25 Toen de ezelin den Engel des HEEREN zag, zo klemde hij zichzelve aan den wand, en klemde Bileams voet aan den wand; daarom voer hij voort haar te slaan.

26 Toen ging de Engel des HEEREN noch verder, en Hij stond in een enge plaats, waar geen weg was om te wijken ter rechterhand noch ter linkerhand.

27 Als de ezelin den Engel des HEEREN zag, zo legde zij zich neder onder Bileam; en de toorn van Bileam ontstak, en hij sloeg de ezelin met een stok.
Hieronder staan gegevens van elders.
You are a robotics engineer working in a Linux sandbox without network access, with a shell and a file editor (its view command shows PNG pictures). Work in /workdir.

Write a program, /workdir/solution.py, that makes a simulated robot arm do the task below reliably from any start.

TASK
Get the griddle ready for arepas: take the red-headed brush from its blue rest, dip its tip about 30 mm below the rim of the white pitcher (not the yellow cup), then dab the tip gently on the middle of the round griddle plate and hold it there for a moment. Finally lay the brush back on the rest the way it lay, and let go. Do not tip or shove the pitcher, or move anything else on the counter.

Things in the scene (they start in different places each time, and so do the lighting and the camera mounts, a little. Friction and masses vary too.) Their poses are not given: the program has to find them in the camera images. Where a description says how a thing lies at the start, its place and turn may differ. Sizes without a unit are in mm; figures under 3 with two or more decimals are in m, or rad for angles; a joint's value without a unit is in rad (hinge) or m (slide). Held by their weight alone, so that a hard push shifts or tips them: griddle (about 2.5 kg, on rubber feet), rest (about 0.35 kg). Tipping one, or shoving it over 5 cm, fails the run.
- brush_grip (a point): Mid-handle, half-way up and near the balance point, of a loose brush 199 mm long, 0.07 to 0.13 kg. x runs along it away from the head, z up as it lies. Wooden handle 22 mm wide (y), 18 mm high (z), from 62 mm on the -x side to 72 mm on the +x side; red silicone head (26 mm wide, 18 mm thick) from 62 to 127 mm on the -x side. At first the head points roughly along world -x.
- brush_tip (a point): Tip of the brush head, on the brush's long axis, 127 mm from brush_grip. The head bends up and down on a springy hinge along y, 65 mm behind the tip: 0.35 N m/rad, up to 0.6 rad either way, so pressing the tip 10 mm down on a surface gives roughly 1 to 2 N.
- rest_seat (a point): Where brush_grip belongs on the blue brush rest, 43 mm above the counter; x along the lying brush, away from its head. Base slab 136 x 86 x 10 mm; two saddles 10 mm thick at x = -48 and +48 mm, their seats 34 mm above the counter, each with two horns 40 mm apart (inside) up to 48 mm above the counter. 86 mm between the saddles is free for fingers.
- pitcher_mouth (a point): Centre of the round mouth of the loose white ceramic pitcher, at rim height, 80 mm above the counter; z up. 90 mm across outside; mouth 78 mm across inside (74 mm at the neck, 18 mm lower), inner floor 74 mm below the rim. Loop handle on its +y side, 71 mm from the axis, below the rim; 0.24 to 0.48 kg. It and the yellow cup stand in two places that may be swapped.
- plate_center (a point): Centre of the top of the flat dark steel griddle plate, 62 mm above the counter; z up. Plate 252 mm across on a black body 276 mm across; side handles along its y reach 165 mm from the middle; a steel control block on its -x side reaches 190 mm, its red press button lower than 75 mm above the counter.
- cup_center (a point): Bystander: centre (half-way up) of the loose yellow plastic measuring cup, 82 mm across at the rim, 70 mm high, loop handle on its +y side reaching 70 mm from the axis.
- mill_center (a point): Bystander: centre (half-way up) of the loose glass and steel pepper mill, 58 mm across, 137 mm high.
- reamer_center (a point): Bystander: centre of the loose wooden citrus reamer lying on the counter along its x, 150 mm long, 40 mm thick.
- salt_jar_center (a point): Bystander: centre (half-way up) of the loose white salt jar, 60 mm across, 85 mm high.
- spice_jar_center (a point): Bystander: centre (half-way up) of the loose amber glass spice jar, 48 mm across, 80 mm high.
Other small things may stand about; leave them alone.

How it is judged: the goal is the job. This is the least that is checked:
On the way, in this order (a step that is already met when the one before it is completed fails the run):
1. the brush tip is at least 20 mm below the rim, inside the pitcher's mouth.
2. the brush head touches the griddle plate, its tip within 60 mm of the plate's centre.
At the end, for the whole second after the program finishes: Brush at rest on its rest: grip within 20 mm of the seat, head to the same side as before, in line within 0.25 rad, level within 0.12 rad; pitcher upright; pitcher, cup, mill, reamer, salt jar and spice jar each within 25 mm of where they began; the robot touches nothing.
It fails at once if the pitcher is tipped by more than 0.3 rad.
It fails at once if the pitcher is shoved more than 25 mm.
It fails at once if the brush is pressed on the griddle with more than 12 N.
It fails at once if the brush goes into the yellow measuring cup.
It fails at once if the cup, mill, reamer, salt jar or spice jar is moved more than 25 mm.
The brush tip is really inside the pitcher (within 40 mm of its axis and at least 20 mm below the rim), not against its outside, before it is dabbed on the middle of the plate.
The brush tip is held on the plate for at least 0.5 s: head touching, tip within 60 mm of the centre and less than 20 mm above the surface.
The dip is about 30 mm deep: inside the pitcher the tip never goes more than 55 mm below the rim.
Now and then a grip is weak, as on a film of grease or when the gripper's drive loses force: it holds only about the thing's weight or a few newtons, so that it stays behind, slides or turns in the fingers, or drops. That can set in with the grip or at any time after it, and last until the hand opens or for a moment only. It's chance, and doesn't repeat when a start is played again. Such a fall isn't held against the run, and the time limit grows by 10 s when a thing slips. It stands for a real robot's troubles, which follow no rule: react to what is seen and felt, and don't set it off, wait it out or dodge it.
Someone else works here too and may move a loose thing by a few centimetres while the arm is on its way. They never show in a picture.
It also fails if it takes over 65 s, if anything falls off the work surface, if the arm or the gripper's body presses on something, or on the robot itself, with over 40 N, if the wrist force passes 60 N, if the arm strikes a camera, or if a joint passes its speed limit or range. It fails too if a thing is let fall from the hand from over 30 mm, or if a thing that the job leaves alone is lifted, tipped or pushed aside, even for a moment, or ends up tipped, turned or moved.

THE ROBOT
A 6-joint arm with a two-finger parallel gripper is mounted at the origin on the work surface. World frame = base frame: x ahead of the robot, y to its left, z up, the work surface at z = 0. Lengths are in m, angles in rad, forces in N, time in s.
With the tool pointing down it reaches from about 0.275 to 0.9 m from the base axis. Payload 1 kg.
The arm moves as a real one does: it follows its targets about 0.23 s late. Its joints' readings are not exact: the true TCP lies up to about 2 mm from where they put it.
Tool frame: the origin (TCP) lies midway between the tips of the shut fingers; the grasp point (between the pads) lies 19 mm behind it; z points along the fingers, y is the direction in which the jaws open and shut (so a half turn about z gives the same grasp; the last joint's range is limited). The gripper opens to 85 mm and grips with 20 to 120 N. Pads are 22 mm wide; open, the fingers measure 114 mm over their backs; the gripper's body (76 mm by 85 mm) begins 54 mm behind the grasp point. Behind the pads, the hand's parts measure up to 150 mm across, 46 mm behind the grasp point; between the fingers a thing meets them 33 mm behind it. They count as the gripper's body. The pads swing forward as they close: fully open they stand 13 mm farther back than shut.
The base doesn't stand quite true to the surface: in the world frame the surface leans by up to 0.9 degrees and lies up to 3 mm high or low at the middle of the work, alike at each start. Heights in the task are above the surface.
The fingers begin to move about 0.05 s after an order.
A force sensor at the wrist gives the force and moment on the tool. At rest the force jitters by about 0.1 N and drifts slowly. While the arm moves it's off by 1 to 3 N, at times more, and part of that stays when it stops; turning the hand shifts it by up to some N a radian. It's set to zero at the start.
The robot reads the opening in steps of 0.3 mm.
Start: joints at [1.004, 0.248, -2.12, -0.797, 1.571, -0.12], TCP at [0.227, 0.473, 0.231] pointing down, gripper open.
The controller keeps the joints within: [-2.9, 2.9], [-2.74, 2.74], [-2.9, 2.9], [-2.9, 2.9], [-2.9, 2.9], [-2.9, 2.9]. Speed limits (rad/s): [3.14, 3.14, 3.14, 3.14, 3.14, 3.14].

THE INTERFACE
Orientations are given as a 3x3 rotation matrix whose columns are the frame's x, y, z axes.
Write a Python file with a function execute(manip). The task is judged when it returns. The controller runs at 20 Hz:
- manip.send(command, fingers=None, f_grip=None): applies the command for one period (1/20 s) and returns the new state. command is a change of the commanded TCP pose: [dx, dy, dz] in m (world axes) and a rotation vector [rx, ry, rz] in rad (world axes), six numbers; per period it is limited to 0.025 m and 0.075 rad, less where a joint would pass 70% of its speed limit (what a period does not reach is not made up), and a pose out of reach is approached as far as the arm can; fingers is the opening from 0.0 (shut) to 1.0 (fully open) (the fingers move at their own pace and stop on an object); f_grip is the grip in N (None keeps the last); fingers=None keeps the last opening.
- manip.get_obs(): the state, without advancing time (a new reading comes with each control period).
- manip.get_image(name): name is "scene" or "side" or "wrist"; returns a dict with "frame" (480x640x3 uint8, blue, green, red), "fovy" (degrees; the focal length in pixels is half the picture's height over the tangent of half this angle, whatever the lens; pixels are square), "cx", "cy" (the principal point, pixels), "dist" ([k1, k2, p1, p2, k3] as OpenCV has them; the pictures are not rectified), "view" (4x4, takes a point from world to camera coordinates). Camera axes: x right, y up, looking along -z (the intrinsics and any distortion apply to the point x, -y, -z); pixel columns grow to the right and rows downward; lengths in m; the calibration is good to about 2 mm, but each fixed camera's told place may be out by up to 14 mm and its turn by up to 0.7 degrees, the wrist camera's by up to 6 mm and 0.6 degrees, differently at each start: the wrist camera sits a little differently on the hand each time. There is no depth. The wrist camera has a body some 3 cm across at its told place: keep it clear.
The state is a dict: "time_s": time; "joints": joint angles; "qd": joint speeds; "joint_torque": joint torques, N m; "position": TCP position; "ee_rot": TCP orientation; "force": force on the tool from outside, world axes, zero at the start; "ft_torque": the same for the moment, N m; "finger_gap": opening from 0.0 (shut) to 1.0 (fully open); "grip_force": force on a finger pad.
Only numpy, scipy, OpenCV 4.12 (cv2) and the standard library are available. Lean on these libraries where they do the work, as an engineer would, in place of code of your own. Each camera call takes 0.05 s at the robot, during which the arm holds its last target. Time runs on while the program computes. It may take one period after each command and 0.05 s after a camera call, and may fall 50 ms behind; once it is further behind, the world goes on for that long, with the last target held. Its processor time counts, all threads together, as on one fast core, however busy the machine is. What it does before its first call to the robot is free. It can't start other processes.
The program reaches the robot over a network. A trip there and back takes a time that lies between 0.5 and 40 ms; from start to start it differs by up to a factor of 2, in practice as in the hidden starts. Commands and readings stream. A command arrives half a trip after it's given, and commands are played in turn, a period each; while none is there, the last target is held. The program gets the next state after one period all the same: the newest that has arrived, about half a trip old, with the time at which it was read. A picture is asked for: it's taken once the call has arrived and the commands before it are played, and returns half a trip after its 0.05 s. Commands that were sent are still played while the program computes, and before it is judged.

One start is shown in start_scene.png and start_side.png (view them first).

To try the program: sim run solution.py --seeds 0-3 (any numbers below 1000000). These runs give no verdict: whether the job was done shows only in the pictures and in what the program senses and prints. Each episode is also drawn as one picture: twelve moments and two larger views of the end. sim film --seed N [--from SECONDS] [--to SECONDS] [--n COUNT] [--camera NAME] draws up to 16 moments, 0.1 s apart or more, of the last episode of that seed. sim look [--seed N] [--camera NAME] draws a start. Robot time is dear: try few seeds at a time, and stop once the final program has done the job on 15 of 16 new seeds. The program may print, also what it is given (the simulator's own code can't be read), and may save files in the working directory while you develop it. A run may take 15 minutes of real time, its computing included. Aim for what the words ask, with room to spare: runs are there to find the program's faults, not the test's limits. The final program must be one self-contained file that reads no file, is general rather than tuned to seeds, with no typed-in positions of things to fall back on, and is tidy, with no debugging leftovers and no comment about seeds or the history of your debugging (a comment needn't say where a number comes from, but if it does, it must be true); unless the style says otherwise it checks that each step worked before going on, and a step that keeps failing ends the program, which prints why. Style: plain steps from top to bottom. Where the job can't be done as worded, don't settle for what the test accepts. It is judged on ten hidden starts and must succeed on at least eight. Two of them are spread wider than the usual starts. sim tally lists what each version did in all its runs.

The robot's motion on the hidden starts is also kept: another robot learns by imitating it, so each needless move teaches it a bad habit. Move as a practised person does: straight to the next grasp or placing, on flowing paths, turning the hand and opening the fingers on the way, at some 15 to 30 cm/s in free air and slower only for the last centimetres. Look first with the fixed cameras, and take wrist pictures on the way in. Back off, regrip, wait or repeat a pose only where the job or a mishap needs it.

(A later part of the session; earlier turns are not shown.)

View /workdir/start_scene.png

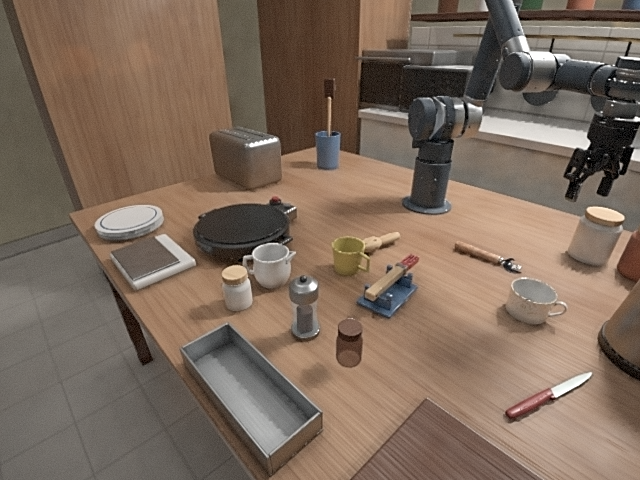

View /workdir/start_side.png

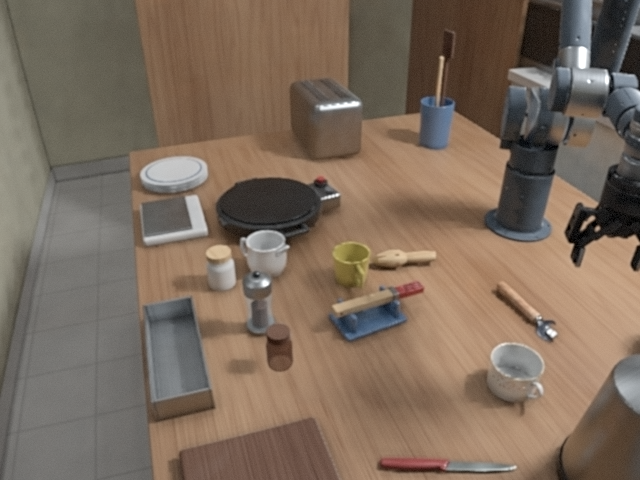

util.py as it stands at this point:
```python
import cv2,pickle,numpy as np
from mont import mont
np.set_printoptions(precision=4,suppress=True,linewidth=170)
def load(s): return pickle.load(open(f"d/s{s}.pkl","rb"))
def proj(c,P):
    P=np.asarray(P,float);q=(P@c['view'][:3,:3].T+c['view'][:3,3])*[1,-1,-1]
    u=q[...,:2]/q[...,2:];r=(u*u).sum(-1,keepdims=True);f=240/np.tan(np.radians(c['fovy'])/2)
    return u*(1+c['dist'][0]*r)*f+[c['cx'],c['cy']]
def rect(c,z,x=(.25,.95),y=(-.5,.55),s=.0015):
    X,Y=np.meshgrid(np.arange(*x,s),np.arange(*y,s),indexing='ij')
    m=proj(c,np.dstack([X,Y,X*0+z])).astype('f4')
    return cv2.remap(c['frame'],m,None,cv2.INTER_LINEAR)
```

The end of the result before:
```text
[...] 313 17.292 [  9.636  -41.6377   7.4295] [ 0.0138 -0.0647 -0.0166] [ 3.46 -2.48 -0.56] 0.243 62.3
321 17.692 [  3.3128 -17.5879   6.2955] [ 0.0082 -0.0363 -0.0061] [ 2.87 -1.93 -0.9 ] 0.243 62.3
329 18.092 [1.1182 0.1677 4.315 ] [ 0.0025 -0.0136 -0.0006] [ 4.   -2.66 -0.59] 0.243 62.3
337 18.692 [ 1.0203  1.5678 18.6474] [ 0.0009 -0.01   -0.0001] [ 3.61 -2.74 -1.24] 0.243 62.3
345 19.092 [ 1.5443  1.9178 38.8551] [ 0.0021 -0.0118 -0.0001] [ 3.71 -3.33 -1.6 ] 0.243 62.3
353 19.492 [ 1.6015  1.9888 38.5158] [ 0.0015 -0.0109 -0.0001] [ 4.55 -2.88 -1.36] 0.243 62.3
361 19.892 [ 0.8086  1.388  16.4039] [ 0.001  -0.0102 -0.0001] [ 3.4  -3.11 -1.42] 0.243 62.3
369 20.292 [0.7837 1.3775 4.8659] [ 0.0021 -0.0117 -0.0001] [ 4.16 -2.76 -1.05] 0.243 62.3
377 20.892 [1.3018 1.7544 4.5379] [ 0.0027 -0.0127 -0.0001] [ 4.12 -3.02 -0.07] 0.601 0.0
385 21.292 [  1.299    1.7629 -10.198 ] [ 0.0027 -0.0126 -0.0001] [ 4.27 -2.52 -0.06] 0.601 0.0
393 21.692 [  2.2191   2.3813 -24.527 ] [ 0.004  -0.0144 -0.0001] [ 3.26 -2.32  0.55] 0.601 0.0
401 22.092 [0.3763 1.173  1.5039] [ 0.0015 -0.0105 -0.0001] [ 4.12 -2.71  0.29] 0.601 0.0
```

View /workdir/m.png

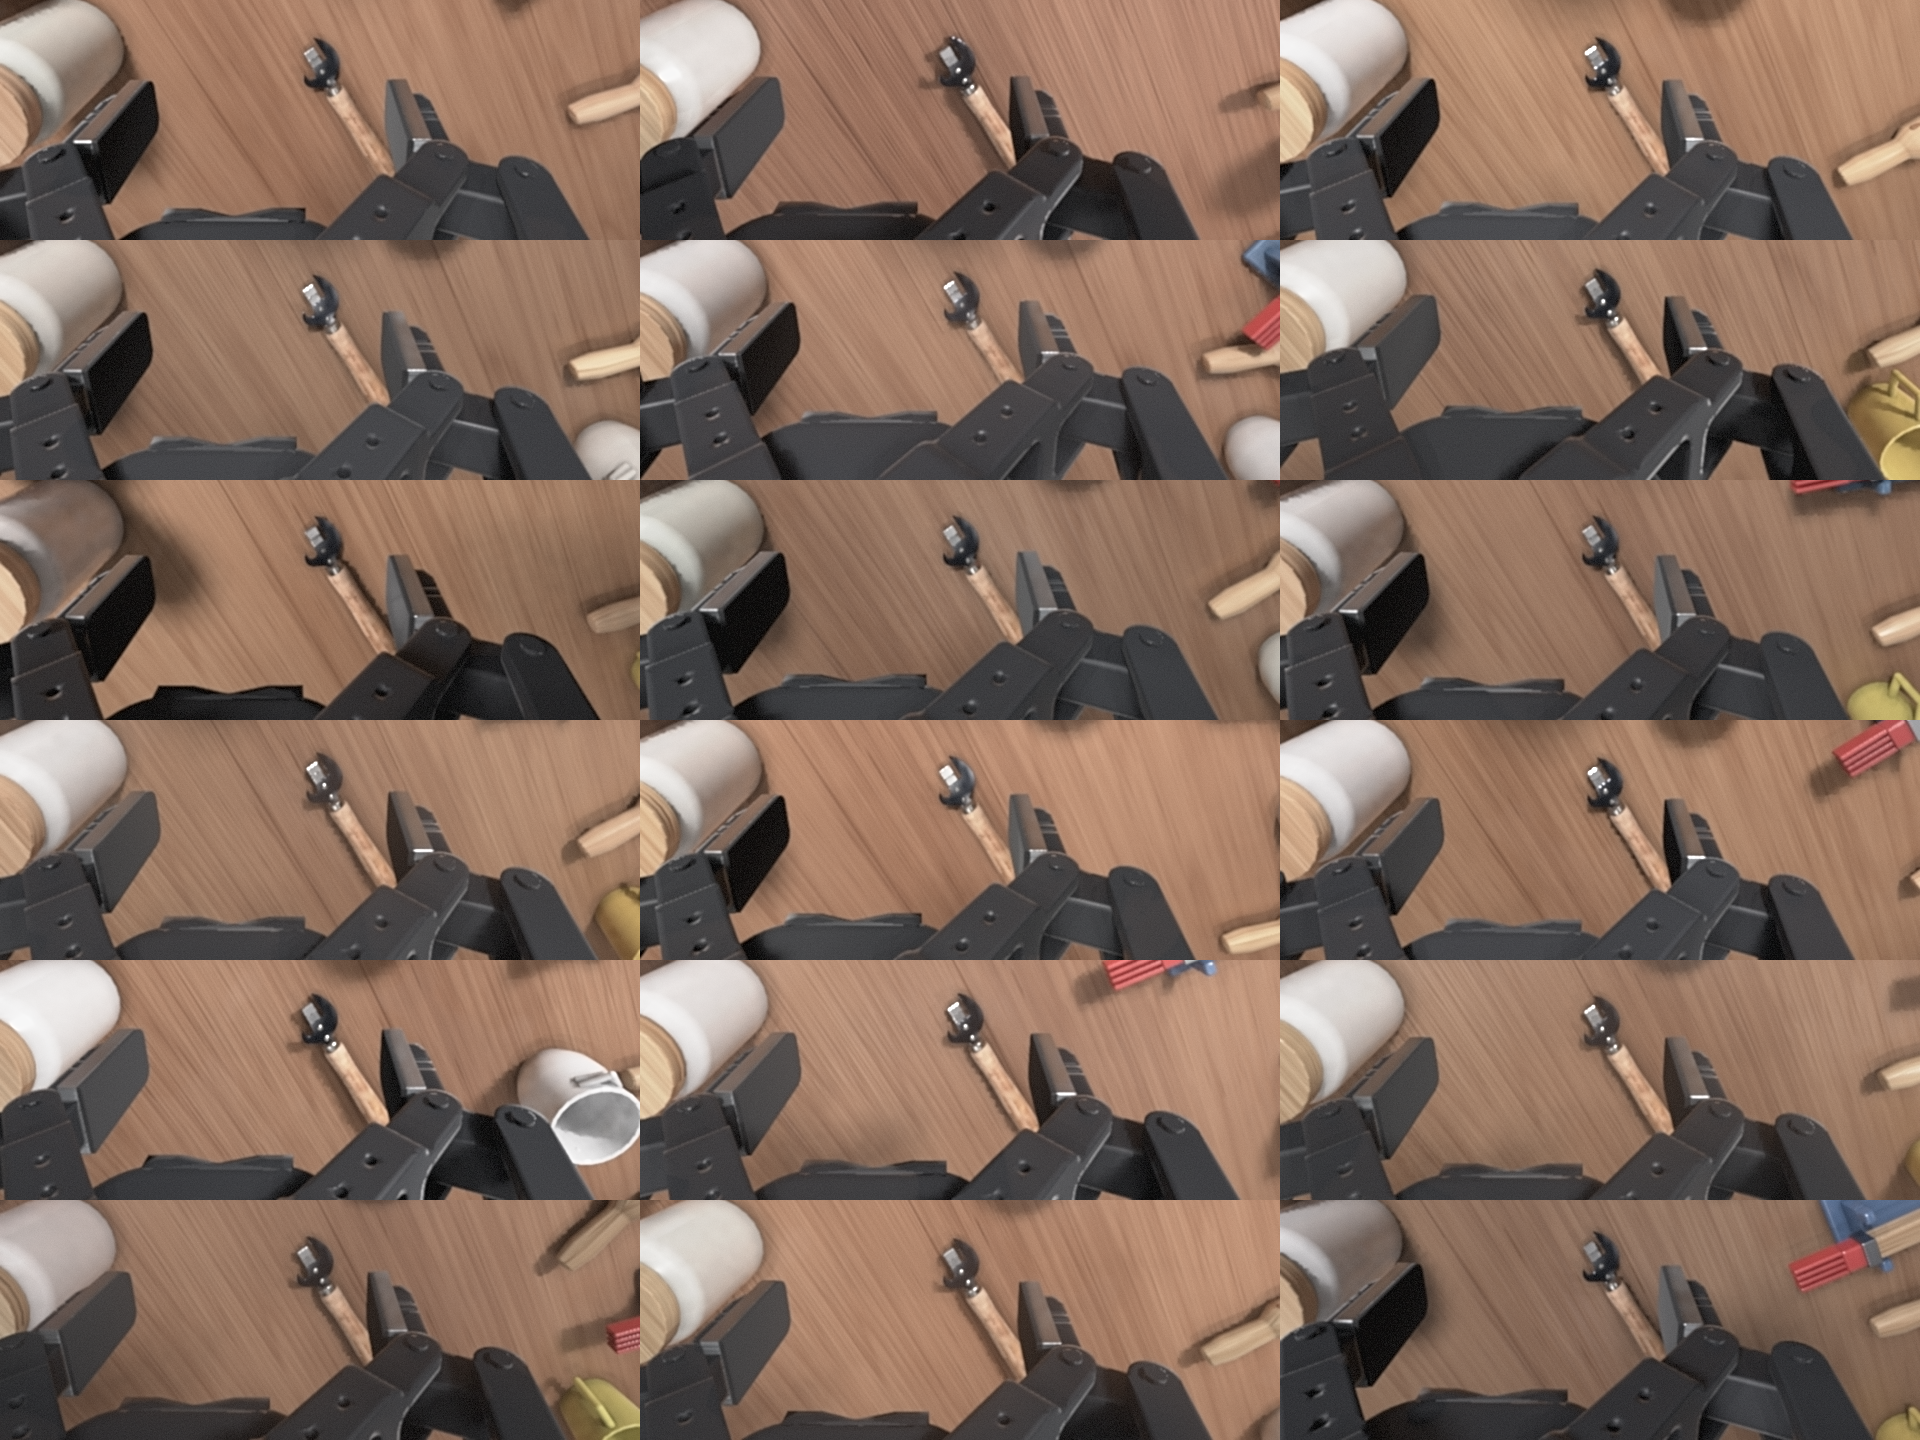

28 De HEERE nu opende den mond der ezelin, die tot Bileam zeide: Wat heb ik u gedaan, dat gij mij nu driemaal geslagen hebt?

29 Toen zeide Bileam tot de ezelin: Omdat gij mij bespot hebt; och, of ik een zwaard in mijn hand had! want ik zoude u nu doden.

30 De ezelin nu zeide tot Bileam: Ben ik niet uw ezelin, op welke gij gereden hebt van toen af, dat gij mijn heer geweest zijt, tot op dezen dag? Ben ik ooit gewend geweest u alzo te doen? Hij dan zeide: Neen!

31 Toen ontdekte de HEERE de ogen van Bileam, zodat hij den Engel des HEEREN zag, staande in den weg, en Zijn uitgetrokken zwaard in Zijn hand; daarom neigde hij het hoofd en boog zich op zijn aangezicht.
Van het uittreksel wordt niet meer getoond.